Ein bemerkenswerter Aspekt der Umfrage ist, dass 65 % der Befragten Kryptowährungen als wertvollen Diversifikator für ihre Portfolios betrachten. Immer mehr Anleger erkennen die Möglichkeit, das Risiko ihrer Investitionen zu streuen und in volatile Märkte wie Krypto zu investieren. Besonders spannend ist, dass 79 % derjenigen, die in Kryptowährungen investieren möchten, planen, dies innerhalb der nächsten drei Jahre zu tun. Typischerweise liegen die erwarteten Allokationen zwischen 2 % und 5 %, was zeigt, dass die Institutionen vorsichtig, aber optimistisch an die Sache herangehen.

Regulatorische Veränderungen und neue Perspektiven

Ein entscheidender Faktor für diesen Wandel sind die sich verändernden regulatorischen und politischen Rahmenbedingungen in Japan, die im vergangenen Jahr verfeinert wurden. Die Klassifizierung, Besteuerung und der Anlegerschutz für Krypto wurden verbessert, was das Vertrauen der Investoren stärkt. Auch auf globaler Ebene sorgen klare Vorschriften und Genehmigungen für Krypto-Investitionsprodukte dafür, dass die Unsicherheiten abnehmen. Die Institutionen diskutieren zunehmend darüber, wie sie in Kryptowährungen investieren können, anstatt ob sie dies tun sollten.

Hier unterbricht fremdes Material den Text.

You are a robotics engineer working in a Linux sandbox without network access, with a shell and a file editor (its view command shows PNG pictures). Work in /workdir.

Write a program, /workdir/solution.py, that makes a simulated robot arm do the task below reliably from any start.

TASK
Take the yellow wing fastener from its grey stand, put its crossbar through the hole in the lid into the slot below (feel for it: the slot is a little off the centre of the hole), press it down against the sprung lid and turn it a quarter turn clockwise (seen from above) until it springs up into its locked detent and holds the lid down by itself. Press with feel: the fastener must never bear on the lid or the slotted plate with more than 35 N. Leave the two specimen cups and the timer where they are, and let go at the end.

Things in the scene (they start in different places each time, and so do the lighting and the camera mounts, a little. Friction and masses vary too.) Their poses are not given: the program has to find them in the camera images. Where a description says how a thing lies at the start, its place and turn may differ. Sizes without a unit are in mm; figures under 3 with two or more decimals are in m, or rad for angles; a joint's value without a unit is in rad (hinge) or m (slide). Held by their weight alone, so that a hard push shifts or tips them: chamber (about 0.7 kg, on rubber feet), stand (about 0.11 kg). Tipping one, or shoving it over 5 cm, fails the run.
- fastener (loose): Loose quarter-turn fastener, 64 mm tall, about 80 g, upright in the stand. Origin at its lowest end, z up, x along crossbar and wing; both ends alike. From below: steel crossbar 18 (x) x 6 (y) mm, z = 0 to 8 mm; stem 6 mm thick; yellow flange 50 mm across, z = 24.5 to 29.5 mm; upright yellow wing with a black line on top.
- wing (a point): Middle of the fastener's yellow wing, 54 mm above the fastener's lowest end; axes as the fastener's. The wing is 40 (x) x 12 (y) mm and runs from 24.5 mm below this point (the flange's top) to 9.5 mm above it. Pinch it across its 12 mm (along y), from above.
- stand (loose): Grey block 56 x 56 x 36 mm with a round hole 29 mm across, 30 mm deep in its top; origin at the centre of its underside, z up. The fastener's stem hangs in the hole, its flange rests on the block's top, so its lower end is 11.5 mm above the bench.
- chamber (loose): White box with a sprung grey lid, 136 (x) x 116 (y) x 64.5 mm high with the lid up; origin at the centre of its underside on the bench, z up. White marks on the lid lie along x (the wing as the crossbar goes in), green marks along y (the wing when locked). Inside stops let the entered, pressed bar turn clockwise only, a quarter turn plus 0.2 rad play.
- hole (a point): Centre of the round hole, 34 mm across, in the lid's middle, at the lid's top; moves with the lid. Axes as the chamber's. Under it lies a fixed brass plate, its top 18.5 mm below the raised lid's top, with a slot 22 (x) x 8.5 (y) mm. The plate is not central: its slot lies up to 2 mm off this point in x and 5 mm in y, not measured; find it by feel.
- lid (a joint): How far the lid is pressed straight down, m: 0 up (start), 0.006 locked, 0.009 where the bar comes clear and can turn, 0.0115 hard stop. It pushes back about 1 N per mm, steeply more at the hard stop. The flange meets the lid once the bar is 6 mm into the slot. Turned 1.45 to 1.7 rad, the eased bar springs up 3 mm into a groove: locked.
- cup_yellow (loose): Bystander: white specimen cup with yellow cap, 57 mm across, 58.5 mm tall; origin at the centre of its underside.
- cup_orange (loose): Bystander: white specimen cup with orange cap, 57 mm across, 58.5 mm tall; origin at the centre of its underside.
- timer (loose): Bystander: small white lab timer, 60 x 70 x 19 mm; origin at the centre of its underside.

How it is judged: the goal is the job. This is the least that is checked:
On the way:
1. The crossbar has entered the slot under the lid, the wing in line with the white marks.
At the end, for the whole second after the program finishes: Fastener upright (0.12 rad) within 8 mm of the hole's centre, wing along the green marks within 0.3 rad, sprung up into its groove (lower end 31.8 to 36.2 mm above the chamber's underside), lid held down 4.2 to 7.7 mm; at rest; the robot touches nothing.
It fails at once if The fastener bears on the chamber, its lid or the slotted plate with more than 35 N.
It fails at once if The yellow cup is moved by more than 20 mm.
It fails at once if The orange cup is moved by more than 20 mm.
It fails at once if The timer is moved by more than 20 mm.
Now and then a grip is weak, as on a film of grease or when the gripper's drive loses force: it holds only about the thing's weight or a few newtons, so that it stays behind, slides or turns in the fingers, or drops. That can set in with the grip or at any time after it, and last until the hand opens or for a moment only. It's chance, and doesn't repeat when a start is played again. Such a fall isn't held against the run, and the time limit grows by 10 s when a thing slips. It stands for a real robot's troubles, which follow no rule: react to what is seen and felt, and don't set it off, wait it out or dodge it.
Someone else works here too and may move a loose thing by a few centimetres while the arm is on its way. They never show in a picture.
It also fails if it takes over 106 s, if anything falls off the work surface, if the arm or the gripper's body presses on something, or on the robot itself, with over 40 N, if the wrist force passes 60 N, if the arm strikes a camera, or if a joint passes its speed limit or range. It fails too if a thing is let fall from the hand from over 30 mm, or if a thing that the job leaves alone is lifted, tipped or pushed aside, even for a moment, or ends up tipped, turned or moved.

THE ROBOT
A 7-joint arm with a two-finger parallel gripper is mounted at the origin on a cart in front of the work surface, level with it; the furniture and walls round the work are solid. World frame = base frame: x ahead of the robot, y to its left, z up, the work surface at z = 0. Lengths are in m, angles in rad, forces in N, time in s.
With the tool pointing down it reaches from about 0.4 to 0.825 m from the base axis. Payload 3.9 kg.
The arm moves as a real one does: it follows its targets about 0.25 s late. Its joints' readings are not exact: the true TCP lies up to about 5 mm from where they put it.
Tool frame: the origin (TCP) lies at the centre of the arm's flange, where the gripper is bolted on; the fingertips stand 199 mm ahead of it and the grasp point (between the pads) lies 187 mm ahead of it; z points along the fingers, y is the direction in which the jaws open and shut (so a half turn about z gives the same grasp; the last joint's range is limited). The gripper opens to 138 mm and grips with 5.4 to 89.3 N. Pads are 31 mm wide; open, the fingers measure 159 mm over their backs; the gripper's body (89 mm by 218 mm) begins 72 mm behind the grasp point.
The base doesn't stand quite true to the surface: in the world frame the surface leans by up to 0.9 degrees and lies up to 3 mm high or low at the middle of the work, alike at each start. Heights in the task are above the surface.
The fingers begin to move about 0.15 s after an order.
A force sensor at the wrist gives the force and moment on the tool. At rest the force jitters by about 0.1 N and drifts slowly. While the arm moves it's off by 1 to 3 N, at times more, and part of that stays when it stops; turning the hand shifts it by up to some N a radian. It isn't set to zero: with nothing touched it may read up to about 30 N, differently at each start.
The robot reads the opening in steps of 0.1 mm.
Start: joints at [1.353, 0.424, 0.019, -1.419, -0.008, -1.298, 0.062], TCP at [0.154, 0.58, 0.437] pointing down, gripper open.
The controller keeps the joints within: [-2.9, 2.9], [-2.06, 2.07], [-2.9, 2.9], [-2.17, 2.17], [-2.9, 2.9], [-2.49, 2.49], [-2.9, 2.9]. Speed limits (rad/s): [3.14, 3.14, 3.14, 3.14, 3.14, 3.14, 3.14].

Ein weiterer interessanter Punkt ist das gestiegene Interesse an ertragsgenerierenden Strategien. Über 60 % der Befragten haben Interesse an Staking, Kreditvergabe, Derivaten und tokenisierten Vermögenswerten bekundet. Auch Stablecoins gewinnen an Bedeutung, da 63 % der Befragten potenzielle Anwendungsfälle für diese digitalen Währungen identifizieren, beispielsweise im Treasury-Management oder bei grenzüberschreitenden Zahlungen. Diese Entwicklungen zeigen, dass Kryptowährungen nicht nur als spekulative Anlageform betrachtet werden, sondern auch als ernsthafte Möglichkeit zur Optimierung von Portfolios.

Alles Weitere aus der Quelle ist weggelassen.